Who do you get the best details from?

Thompson: “People like hair and makeup people, and limo drivers and back-up dancers, that’s gold. [That dancer] has got nothing to lose. She’s the one that’s going to tell us that Beyoncé was eight hours late and she was in a thong on a Hummer freezing her ass off.”

How do you fact-check those stories?

Ebel: “It’s really important to get several interviews so that if someone says something completely outlandish you can ask the next person the same question and see where their stories overlap. It’s difficult to fact-check based on a person’s experience. In interviews, we trust that people aren’t completely making things up, and I’ve never experienced a case where that’s happened. Sometimes where there is a disconnect, it’s good for some comedy. Like this one video I was working on there was a scene with a guy in a steam room and he’s the only one wearing a winter jacket. So I asked the director, ‘Why is this guy dressed in a steam room?’ And he said, ‘Oh he’s just street. Thug life.’ Then I asked somebody else and she was like, ‘Oh he was just really chubby and didn’t want to take his clothes off in a steam room.’”

‘I asked somebody else and she was like, “Oh he was just really chubby and didn’t want to take his clothes off in a steam room.”‘

What about the random historical facts and other figures?

Ebel: “When there is a fact given, it’s more than just looking on Wikipedia for verification. You try to find several legitimate sources.”

Thompson: “We’re trying to find interesting facts out of almost nothing.
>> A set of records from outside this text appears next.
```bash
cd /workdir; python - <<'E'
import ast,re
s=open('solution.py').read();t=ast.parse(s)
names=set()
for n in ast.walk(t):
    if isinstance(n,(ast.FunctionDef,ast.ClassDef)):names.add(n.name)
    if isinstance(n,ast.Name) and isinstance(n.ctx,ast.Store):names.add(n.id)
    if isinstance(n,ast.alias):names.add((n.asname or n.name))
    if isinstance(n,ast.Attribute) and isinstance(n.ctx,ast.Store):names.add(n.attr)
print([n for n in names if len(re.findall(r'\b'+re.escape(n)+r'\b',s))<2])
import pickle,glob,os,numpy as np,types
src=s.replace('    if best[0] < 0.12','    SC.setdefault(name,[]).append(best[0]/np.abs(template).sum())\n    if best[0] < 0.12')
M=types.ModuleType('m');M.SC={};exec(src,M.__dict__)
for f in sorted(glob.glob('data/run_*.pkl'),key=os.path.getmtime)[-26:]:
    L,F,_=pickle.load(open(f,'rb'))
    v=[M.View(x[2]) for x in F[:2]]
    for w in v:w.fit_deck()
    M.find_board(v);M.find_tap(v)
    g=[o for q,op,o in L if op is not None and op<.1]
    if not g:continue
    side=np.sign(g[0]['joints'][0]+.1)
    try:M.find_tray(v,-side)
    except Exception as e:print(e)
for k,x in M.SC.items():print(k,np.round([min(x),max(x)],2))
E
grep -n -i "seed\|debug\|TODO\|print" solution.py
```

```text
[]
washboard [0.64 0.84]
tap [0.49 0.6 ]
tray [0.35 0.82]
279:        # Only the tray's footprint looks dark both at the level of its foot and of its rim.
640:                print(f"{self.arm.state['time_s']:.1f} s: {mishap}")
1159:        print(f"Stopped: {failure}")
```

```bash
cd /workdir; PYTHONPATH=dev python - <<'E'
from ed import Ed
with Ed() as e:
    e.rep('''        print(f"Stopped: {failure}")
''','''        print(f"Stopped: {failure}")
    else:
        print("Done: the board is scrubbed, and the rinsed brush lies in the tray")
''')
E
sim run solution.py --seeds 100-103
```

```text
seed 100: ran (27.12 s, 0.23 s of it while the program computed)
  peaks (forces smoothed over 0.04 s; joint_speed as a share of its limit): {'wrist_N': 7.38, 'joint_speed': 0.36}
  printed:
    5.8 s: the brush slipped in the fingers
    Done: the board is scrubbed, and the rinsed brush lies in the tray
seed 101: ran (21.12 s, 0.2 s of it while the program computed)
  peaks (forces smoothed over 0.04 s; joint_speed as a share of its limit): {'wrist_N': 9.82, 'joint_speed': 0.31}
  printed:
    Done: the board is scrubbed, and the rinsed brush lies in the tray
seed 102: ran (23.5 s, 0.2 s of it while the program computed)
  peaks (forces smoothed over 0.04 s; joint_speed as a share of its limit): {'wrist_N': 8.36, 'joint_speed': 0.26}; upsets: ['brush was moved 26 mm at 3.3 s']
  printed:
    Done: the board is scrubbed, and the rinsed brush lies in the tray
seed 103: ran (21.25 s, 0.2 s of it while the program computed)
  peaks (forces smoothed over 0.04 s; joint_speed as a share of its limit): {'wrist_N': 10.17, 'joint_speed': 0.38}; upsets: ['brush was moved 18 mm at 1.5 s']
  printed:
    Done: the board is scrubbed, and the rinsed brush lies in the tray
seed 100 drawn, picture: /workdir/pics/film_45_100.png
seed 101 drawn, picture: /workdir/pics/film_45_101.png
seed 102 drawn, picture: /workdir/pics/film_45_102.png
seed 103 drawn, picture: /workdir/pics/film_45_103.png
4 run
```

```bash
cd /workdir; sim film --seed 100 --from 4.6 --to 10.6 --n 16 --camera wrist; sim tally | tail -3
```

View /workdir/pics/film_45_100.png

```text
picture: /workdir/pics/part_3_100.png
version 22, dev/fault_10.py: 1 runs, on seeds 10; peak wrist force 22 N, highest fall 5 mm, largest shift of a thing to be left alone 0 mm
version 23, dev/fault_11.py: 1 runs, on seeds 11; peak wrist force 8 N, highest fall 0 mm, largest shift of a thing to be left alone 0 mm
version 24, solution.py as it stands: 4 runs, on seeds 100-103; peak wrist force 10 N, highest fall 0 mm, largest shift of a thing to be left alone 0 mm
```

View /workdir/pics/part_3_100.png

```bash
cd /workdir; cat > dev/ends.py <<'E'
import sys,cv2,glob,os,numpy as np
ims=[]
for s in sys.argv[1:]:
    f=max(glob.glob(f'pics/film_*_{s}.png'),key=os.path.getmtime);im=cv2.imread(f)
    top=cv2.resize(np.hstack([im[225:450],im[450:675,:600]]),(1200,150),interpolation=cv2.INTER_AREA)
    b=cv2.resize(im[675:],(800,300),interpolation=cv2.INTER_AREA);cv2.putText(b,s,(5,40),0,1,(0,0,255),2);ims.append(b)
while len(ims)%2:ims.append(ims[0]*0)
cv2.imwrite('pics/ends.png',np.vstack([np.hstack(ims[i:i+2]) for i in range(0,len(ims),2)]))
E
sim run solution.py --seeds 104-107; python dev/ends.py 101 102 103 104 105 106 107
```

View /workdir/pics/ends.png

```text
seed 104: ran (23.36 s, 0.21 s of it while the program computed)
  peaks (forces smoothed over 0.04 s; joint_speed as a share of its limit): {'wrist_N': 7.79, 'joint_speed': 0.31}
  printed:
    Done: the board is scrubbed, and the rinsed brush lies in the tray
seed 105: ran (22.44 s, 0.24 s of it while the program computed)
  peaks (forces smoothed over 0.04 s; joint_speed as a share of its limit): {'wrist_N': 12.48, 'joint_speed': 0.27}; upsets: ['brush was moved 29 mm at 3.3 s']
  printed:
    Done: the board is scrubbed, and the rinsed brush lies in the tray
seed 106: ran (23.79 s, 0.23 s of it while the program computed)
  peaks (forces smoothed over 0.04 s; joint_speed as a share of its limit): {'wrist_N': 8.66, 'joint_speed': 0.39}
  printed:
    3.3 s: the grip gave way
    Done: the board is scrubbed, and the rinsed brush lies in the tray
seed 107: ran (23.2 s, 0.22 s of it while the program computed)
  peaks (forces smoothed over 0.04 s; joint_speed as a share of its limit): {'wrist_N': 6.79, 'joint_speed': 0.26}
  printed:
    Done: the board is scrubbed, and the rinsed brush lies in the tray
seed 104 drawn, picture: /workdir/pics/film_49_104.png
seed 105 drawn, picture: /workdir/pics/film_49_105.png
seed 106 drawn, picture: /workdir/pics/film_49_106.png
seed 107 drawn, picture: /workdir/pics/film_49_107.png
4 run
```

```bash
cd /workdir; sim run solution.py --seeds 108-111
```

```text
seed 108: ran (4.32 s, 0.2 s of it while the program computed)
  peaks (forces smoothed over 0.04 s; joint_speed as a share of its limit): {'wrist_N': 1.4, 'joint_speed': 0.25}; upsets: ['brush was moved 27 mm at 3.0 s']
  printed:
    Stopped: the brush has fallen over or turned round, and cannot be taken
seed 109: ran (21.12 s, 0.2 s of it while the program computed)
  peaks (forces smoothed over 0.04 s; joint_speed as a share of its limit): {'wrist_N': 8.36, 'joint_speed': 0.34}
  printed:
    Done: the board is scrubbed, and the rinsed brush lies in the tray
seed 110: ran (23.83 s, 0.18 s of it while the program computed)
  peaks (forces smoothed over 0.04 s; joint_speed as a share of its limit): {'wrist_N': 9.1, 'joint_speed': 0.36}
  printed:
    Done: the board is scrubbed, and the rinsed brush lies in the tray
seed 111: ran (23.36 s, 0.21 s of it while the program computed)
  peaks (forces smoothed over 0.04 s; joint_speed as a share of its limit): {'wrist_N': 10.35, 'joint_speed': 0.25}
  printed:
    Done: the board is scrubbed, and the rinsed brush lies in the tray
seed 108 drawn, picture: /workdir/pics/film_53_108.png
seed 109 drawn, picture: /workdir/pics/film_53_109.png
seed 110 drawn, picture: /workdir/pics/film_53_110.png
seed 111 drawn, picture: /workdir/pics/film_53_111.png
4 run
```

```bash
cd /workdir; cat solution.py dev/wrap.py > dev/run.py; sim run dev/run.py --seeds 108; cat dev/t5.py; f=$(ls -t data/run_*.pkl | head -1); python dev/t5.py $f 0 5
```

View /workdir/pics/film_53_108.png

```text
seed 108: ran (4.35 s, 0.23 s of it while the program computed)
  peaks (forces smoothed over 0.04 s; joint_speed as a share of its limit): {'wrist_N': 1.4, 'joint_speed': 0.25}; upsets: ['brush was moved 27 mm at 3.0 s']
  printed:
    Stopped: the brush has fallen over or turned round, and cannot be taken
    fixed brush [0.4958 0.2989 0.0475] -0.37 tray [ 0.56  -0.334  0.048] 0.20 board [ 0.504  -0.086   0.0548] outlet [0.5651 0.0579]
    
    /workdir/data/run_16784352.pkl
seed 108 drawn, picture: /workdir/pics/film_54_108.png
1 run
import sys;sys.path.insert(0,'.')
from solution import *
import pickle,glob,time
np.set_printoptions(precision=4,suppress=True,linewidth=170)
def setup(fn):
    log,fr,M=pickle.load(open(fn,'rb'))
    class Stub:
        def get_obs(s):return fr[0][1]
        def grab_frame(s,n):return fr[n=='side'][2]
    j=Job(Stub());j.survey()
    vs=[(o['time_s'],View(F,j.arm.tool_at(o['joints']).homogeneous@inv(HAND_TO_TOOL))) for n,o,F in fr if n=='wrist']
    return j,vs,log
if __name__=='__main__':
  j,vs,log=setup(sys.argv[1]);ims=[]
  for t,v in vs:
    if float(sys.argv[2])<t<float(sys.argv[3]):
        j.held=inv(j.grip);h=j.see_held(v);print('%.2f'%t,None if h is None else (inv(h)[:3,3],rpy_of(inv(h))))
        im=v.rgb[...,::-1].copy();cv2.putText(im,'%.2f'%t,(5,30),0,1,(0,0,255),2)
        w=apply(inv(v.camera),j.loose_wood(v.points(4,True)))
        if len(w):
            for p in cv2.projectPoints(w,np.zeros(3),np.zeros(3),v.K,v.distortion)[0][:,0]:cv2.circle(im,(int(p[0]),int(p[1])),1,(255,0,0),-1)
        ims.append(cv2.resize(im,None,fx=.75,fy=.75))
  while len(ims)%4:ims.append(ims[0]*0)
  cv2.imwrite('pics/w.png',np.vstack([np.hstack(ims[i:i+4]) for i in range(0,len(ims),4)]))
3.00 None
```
Like if something’s shot over two days in a warehouse in Brooklyn, then we’ll find the address of that warehouse in Brooklyn and then look on Google Maps and start doing our own research that there was a bong shop on the next corner, or whatever it is that we can tie in. So these guys are taking the facts that they’re given in interviews and they’re adding more story to it.”

What’s the average number of “pops” per video?

Thompson: “We ‘pop’ to the beat to make it more enjoyable to read, so some slower videos will have 30 pops in them and some faster videos will have 100.”

In the first episode of the new season, you pop Amy Winehouse’s “Rehab” and note that the video’s set was used not only in The King’s Speech but also porn. Who found that tidbit?

Thompson: “We watch these videos as a group, and as we screened that video for 25 pop-culture savants, somebody screamed out, ‘Hey that looks like that wall from The King’s Speech!’ And sure enough we looked into that location and they’d shot that film there as well as about a dozen gay porn movies.”

Had you already started working on that when Winehouse passed away?

Thompson: “We had that video done and we went back after she passed and we added some end dates to it. Tonally, we changed everything to be finite instead of ongoing.”

Have you ever upset artists with the things you say during their videos?

Thompson: “We’ve certainly brought up some facts or inferred stuff about rock stars in the past that they haven’t been that happy about — Bill Joel and Meatloaf come to mind. I will say that back in the day we took a couple shows off of the air that some labels weren’t happy with, but we did not change any pops or any facts. We stand by everything that we do. If I remember correctly, the Meatloaf video was ‘I Would Do Anything for Love’ and we gave some meatloaf recipes that implied that he was fat and he got all bent out of shape. And it was like, ‘Your name is Meatloaf! And we never said you were fat.’

“What I always fall back on is that these shows are still playing 15 years later on VH1 Classic, so, ‘Hey Meatloaf, who else is playing these music videos?’ With Billy Joel, I think it was something about when he ran his car into that house on Long Island, I think we covered that. ”

Alex, what’s the coolest thing you’ve found while researching the first few episodes of this season?

Ebel “I think my favorite fact is in the Pussycat Dolls’ ‘Don’t Cha’ video. I think at the time of the video there were six Pussycat Dolls in the band, but in the video there are seven. There’s one girl that’s just dancing in the background. Through interviews, [I found out] the rest of the Pussycat Dolls had no idea who that girl even was they were dancing with. So there’s just this random seventh Pussycat Doll. That was the only video she’s ever been in. That was her first video … and last.”